Turbulência: Como entender a bagunça que o Universo adora
[Imagem: Gerado por IA/DALL-E]
Desvendando a turbulência
É um fenômeno universal, que se manifesta em uma vasta gama de escalas e sistemas, desde correntes atmosféricas e oceânicas na Terra, até o gás entre as estrelas e galáxias, e até mesmo em motores a jato e no fluxo sanguíneo nas artérias humanas.
Contudo, a turbulência não é simplesmente caótica – na verdade, ela consiste em uma hierarquia de vórtices que interagem e evoluem ao longo do tempo, que podem se organizar em estruturas de grande escala ou produzir padrões de fluxo coerentes.
Mas documentar e compreender essas complexas interações e evoluções não é fácil, ainda que seja essencial, por exemplo, no desenvolvimento dos reatores de fusão nuclear – nos plasmas de fusão nuclear a turbulência desempenha um papel crucial no confinamento da energia térmica e da mistura de partículas de combustível.
Go Yatomi e Motoki Nakata, do Instituto Nacional para Ciência da Fusão, no Japão, estavam interessados justamente na turbulência do plasma.
Ao contrário da turbulência de fluidos simples, a turbulência no plasma envolve a evolução simultânea de múltiplos campos físicos, como densidade, temperatura, campos magnéticos e correntes elétricas. Essas grandezas se entrelaçam, formando um estado em que múltiplos fluxos e vórtices se encontram intrinsecamente interconectados. Compreender e decodificar os mecanismos fundamentais dessa turbulência complexa e multicampo é essencial para o controle e a otimização dos futuros reatores de fusão.

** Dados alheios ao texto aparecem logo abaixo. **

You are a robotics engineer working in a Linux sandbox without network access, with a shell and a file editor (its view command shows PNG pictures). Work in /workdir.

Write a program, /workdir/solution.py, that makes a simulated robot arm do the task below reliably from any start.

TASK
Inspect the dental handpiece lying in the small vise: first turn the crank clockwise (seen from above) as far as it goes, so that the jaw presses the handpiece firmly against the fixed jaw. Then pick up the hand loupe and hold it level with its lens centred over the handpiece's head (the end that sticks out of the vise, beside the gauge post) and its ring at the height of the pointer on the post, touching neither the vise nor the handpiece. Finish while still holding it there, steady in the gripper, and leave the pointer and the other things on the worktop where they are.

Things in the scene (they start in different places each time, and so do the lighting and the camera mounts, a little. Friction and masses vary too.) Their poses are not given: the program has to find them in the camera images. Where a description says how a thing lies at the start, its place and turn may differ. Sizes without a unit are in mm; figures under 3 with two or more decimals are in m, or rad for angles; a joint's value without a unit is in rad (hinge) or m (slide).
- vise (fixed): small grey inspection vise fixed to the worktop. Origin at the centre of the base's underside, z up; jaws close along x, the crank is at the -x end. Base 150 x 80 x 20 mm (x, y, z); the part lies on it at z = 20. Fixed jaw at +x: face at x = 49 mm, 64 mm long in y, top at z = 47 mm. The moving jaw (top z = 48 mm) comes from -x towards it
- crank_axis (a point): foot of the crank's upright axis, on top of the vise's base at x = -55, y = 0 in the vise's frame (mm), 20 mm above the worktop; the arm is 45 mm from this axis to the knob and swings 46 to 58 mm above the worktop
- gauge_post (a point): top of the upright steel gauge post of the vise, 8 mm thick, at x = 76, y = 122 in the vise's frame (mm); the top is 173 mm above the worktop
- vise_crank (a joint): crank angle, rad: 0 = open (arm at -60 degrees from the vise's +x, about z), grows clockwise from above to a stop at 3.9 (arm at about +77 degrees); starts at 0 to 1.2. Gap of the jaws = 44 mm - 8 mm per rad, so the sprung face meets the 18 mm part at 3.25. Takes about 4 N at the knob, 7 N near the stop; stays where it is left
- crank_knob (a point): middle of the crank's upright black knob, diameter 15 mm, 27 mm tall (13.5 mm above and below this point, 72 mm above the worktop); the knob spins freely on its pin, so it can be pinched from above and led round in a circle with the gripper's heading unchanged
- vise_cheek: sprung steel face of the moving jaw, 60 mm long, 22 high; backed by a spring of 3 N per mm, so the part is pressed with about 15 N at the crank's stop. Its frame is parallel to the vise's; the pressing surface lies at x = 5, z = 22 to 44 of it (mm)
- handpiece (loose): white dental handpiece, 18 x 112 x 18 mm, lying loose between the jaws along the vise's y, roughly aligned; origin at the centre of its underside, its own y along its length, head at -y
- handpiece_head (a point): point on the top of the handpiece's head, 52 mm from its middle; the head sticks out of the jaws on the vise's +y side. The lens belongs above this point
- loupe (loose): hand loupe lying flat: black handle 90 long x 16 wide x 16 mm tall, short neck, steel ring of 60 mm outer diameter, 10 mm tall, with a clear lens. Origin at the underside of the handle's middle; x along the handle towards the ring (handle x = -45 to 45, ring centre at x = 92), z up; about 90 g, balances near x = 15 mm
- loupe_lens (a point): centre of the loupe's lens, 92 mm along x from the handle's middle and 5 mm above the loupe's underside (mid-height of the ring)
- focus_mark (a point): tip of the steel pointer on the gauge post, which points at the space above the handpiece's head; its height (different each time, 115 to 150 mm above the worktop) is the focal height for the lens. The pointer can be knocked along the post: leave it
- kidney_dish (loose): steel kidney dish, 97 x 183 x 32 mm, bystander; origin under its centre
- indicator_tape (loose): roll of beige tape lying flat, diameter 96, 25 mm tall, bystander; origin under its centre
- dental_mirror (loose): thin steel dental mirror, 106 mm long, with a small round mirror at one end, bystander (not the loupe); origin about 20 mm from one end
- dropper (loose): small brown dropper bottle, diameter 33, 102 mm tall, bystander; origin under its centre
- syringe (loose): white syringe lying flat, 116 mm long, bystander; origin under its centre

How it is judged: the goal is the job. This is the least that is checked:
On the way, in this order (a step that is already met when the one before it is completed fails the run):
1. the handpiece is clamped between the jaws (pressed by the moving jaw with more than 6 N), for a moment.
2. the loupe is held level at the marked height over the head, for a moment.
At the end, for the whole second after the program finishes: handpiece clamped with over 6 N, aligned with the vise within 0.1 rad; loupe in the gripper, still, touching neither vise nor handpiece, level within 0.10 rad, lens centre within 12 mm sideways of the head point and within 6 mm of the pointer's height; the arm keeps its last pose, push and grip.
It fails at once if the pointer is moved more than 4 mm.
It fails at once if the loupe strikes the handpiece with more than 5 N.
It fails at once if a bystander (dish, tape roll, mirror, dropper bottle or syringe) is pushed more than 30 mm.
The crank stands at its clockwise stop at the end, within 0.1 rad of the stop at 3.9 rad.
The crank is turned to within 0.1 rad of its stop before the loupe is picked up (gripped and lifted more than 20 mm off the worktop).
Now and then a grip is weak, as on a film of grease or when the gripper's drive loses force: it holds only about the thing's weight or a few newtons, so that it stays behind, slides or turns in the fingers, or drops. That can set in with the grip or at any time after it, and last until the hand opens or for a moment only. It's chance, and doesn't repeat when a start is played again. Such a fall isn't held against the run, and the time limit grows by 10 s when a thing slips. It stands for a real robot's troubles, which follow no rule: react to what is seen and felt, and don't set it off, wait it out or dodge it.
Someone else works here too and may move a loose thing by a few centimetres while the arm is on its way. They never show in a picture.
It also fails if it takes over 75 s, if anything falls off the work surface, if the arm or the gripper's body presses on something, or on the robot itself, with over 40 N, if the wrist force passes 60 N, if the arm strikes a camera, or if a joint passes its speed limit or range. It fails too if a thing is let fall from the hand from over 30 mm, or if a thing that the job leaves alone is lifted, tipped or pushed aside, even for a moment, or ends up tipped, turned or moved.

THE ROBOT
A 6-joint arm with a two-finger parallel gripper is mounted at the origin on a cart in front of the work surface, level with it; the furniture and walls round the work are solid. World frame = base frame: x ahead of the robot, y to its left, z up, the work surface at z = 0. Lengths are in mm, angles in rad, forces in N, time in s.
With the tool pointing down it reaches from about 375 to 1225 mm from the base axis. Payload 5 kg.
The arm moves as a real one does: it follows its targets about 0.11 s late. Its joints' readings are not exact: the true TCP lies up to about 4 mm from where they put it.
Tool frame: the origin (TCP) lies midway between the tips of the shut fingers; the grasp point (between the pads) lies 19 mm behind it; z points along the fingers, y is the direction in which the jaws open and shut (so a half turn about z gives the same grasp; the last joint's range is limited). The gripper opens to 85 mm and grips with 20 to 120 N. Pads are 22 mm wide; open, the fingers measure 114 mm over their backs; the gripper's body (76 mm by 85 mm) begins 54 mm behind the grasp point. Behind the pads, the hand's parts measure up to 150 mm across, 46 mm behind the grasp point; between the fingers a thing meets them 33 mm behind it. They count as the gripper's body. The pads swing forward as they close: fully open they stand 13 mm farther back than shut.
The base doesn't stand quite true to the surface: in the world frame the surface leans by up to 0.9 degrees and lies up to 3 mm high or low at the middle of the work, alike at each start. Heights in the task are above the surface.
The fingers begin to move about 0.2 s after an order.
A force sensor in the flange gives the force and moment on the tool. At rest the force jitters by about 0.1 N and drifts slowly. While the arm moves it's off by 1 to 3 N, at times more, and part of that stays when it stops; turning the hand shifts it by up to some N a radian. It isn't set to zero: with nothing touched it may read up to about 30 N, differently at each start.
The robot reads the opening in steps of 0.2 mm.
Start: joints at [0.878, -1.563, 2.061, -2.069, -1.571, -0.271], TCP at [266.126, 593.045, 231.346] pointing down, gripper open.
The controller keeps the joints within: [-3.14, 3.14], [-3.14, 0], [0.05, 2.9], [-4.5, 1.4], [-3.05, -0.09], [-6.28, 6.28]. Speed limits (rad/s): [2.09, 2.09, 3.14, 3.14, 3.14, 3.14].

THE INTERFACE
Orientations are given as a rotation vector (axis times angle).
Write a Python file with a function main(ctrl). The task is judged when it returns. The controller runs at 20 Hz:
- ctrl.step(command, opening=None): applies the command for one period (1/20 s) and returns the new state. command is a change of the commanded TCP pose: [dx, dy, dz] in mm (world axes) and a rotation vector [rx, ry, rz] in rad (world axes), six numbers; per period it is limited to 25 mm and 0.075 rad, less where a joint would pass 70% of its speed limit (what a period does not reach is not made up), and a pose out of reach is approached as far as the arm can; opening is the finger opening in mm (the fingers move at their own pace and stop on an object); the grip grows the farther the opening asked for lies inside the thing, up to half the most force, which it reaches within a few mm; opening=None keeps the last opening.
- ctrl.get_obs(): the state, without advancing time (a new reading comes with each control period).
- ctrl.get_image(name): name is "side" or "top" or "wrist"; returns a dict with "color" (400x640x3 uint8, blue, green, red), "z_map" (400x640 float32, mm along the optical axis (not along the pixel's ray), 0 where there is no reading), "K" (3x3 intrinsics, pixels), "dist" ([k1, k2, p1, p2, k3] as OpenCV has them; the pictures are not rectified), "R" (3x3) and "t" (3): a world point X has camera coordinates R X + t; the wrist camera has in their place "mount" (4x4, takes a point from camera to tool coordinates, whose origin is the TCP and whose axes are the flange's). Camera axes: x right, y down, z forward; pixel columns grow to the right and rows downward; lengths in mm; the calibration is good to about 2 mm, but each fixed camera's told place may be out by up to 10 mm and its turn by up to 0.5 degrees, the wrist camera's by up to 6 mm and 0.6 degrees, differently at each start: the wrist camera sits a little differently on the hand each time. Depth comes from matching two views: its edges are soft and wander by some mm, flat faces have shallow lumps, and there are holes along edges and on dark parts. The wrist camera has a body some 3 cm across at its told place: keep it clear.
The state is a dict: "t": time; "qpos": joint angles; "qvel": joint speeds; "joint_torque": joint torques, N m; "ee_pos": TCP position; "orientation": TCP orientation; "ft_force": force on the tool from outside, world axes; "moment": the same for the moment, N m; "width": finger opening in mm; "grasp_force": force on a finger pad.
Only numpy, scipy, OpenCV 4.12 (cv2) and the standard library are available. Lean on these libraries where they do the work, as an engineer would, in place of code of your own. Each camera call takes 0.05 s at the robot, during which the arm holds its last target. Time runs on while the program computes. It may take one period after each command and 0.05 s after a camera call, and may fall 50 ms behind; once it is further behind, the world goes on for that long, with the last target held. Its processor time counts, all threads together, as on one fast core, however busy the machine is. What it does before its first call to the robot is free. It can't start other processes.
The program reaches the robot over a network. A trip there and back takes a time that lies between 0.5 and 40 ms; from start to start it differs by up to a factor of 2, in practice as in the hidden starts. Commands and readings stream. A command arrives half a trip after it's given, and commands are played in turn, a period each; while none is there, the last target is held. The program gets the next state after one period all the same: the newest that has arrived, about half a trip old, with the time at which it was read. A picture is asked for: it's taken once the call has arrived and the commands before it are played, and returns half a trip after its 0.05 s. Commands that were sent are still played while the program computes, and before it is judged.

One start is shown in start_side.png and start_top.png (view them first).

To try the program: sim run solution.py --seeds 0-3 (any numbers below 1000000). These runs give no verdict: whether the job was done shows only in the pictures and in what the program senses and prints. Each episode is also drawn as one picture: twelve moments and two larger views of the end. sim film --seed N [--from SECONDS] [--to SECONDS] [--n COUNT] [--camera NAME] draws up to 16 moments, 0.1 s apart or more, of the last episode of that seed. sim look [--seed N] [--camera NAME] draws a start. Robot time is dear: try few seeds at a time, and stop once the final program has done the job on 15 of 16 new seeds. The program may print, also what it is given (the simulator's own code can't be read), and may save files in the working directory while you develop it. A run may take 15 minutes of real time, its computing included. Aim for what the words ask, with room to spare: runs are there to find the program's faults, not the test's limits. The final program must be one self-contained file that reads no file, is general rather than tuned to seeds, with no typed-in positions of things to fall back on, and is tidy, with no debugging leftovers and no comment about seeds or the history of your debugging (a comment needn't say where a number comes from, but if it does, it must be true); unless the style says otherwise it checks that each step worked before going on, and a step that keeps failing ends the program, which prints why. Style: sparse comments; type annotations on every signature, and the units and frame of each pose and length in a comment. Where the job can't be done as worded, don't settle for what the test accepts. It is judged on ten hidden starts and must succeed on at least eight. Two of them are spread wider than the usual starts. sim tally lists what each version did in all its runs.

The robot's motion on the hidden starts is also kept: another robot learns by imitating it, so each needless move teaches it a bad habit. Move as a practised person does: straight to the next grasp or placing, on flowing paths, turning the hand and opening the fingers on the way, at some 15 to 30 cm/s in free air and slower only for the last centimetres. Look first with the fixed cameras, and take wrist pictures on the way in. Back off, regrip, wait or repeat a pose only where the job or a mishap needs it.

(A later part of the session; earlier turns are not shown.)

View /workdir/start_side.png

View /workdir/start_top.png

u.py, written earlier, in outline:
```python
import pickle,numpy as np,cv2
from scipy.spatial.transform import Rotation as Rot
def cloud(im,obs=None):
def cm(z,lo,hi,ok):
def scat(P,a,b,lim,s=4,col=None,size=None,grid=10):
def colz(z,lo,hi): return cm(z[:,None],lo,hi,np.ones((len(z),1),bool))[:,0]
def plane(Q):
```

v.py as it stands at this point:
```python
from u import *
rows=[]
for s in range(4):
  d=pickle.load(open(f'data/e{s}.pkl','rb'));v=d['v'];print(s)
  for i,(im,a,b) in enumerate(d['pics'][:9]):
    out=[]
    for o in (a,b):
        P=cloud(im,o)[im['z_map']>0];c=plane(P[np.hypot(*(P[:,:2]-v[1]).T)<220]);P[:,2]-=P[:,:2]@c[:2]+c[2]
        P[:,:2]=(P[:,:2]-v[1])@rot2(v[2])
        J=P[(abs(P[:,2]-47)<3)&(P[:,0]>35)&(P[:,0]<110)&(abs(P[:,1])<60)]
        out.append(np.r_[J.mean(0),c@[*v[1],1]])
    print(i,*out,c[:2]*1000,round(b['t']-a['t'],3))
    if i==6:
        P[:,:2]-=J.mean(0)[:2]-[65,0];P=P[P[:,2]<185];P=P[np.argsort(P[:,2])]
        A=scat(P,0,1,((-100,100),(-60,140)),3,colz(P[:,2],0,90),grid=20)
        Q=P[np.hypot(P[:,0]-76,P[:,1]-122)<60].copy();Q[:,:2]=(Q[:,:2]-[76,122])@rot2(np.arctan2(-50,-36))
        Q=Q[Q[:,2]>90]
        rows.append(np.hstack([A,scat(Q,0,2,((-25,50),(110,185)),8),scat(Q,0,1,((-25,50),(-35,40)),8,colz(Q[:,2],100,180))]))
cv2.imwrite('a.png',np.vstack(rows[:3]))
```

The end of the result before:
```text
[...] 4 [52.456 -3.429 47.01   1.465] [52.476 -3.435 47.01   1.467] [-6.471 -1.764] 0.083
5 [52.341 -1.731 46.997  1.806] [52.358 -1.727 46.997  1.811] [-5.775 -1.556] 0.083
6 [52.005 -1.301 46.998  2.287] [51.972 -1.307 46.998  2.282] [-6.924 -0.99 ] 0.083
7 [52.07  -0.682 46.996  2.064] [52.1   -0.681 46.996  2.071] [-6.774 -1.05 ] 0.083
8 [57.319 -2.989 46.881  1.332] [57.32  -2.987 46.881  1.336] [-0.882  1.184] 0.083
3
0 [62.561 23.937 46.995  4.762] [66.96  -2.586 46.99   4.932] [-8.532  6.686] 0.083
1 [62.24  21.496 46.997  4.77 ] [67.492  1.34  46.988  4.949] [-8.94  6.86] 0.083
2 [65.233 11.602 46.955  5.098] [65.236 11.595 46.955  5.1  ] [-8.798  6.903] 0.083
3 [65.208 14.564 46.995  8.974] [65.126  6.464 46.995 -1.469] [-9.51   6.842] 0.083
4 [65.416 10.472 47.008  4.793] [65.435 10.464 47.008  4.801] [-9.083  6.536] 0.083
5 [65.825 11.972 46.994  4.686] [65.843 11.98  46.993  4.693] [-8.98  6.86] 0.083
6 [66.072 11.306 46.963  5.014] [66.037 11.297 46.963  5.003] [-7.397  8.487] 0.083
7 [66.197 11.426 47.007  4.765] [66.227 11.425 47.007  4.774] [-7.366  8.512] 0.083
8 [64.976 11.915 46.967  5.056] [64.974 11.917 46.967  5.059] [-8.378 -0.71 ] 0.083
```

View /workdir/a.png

[Imagem: National Institute for Fusion Science]
Turbulência do plasma
Tradicionalmente, os estudos sobre turbulência nos plasmas centram-se na análise das flutuações daquelas grandezas físicas individuais. Um método padrão envolve decompor a turbulência em uma superposição de ondas espacialmente uniformes e, em seguida, examinar a distribuição e a transferência de energia entre escalas. No entanto, essa decomposição baseada em ondas não funciona quando a turbulência forma estruturas de vórtice localizadas, ou quando múltiplas grandezas de campo interagem fortemente.
Yatomi e Nakata criaram então uma nova estrutura analítica que consegue capturar as estruturas localizadas e revelar o comportamento interligado de múltiplos campos flutuantes, de forma unificada e fisicamente significativa.
Para estudar como os vórtices e fluxos emergem, se localizam e interagem na turbulência do plasma, a dupla criou o que eles chamam de “decomposição de valores singulares multicampo”. Essa técnica estende a estrutura matemática da decomposição de valores singulares para múltiplas grandezas físicas, permitindo a decomposição de turbulências complexas em um conjunto de padrões espaciais comuns (ou bases) que capturam flutuações correlacionadas em diferentes campos, como densidade, temperatura e potencial elétrico.
Os dois pesquisadores definiram ainda duas novas métricas baseadas na entropia da informação, um conceito com raízes na mecânica quântica e na teoria da informação quântica. A primeira é a entropia de von Neumann (vNE), que quantifica a complexidade estrutural e a diversidade das flutuações turbulentas. A segunda é a entropia de entrelaçamento (EE), que mede o grau de acoplamento – ou entrelaçamento – entre diferentes estruturas turbulentas, indicando a intensidade com que elas interagem.
Ambas as grandezas são derivadas de uma matriz de densidade construída matematicamente que se assemelha à sua contraparte na teoria quântica, demonstrando uma analogia natural e poderosa entre estados quânticos e sistemas turbulentos.
[Imagem: Jakob Kühnen]
Usos mais amplos
Ao aplicar essas grandezas da teoria da informação a simulações numéricas de um modelo de turbulência de plasma, a dupla identificou uma transição anteriormente negligenciada nos estados de turbulência – uma transição que não pode ser detectada por meio de análises tradicionais baseadas em energia.
Essa transição recém-descoberta reflete uma mudança abrupta nos padrões coletivos dos vórtices que ocorre nos bastidores dos principais fluxos de energia. Essas transições de padrões podem influenciar significativamente a estabilidade do fluxo macroscópico e, portanto, são cruciais para a compreensão dos processos de confinamento e transporte do plasma nos reatores de fusão nuclear.
E a estrutura baseada em entropia desenvolvida pelos dois pesquisadores não se limita à turbulência do plasma. A expectativa é que ela seja aplicável a uma ampla gama de sistemas complexos envolvendo fluxos multiescala e flutuações acopladas em diversas grandezas físicas, como em ciências atmosféricas e oceânicas, redes de tráfego e transporte e sistemas sociais.